- Born: 1967 (age 58–59) Kennewick, Washington, U.S.
- Occupation: Activist

= Kama Steliga =

Canadian activist

Kama Steliga (born 1967 in Kennewick, Washington, United States) is a Canadian activist and serves as the executive director of Lillooet Friendship Centre Society. It is an organization with the main focus of empowering Indigenous peoples in Canada through individual, family, and community programs and services.

==Biography==
Steliga's work focuses on the small town of Lillooet in Canada. The project initially started as a project for women victims of trauma. After that further funding was acquired to continue the work and extend the support to other parts of the community. She is advocating against the cut of government support for homeless people in her hometown. Over 300 people rely on assistance of the food bank on a monthly basis, which is up to ten percent of the population of the whole town.
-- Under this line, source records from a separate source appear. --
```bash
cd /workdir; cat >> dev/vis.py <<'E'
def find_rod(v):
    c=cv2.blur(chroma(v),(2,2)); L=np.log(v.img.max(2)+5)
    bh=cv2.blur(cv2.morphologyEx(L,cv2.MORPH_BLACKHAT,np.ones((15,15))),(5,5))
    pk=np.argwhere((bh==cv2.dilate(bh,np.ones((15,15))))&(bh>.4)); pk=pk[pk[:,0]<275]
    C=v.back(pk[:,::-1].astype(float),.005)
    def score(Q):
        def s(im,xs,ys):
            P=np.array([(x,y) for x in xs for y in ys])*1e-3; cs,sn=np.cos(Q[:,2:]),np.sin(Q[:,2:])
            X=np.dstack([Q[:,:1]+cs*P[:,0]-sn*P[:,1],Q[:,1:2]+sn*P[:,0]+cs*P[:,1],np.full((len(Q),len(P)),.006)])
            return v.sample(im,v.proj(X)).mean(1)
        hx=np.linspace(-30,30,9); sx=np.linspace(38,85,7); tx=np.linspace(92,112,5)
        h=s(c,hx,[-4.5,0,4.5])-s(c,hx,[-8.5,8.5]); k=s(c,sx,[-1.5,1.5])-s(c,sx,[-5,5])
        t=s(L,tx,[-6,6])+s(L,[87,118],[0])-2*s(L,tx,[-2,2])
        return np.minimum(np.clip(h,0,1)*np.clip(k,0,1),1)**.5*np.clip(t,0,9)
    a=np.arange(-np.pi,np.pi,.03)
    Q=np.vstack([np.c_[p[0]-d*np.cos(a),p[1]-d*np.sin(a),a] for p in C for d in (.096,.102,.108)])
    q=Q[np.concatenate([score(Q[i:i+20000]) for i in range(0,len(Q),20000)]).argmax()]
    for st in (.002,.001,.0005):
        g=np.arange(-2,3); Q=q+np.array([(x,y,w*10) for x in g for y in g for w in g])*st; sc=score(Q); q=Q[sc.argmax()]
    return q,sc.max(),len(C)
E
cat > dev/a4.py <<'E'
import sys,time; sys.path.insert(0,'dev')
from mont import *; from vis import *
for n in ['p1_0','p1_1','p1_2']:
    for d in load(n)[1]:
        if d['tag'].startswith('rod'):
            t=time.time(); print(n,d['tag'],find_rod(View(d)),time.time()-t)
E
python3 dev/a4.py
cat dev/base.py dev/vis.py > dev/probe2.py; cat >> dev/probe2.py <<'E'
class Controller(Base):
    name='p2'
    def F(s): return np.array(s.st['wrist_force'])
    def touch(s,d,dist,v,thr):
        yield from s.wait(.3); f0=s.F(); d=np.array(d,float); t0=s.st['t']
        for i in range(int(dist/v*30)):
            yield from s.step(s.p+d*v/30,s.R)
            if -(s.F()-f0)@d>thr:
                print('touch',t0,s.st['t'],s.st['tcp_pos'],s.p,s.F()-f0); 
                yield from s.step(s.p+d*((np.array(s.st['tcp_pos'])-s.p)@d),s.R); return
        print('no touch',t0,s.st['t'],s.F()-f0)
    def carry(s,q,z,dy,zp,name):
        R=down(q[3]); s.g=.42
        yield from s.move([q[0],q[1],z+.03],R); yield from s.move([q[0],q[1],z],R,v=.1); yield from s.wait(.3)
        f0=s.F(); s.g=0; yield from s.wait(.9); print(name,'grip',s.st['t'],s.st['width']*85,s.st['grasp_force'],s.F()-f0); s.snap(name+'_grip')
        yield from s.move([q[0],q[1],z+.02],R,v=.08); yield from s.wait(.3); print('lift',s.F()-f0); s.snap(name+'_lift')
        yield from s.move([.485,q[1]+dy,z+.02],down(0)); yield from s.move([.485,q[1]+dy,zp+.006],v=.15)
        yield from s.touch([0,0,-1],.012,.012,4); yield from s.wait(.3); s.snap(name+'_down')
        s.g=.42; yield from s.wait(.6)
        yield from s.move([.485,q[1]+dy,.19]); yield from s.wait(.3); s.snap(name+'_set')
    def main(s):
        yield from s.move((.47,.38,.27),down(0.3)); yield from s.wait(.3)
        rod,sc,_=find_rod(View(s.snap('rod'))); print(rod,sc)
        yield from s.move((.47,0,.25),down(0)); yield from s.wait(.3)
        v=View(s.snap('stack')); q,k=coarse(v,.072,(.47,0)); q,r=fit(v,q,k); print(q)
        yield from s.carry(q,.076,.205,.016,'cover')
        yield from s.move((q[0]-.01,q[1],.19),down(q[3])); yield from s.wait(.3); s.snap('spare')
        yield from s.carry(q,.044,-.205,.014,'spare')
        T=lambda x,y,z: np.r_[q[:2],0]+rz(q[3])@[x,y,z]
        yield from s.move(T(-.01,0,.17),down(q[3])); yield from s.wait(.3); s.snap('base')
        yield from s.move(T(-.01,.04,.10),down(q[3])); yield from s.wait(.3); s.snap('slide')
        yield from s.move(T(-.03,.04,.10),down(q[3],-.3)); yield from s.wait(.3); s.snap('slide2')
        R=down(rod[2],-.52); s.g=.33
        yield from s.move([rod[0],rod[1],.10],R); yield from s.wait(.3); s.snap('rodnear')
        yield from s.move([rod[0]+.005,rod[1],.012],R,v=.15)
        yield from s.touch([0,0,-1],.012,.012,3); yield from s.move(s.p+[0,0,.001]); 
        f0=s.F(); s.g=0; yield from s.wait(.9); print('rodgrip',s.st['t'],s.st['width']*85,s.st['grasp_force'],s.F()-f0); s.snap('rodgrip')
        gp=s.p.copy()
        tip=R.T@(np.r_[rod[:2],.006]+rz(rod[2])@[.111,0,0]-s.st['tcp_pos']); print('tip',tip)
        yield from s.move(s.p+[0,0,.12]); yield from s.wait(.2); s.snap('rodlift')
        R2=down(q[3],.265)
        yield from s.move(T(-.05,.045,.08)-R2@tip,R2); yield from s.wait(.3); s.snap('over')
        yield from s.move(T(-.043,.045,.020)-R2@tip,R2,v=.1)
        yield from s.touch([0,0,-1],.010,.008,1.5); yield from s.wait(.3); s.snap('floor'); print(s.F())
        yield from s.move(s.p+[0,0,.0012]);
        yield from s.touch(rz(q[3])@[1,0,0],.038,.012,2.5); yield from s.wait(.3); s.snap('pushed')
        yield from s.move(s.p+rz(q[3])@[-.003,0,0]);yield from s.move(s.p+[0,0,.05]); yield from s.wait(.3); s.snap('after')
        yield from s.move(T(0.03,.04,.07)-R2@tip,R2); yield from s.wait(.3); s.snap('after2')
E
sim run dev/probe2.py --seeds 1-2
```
The town suffers from a poor economy, racial tensions and lack of government support. Steliga and her organization are trying to address these issues by bringing together people of different ethnicities and shining a light on the issues striking the poorest, like HIV/AIDS.
The center includes an employment centre, a food bank, a thrift store, addiction counseling and other related services, a homelessness initiative, information and support related to violence against women, efforts to raise awareness of HIV/AIDS and cross-cultural bridge-building events. Steliga sees her work in raising HIV/AIDS awareness as very important as her husband is HIV positive and one of the longest-living survivors of the Canadian Red Cross tainted blood scandal after receiving a transfusion with tainted blood from the Red Cross.

Steliga was nominated for the Nobel Peace Prize in 2005 along with 1000 other women from 150 countries. She was initially nominated by Sarah Chandler. The 1000 women nominated were all part of a list submitted by the 1000 Women Association. The Nobel Prize committee officially accepted the nomination at the end of June 2005.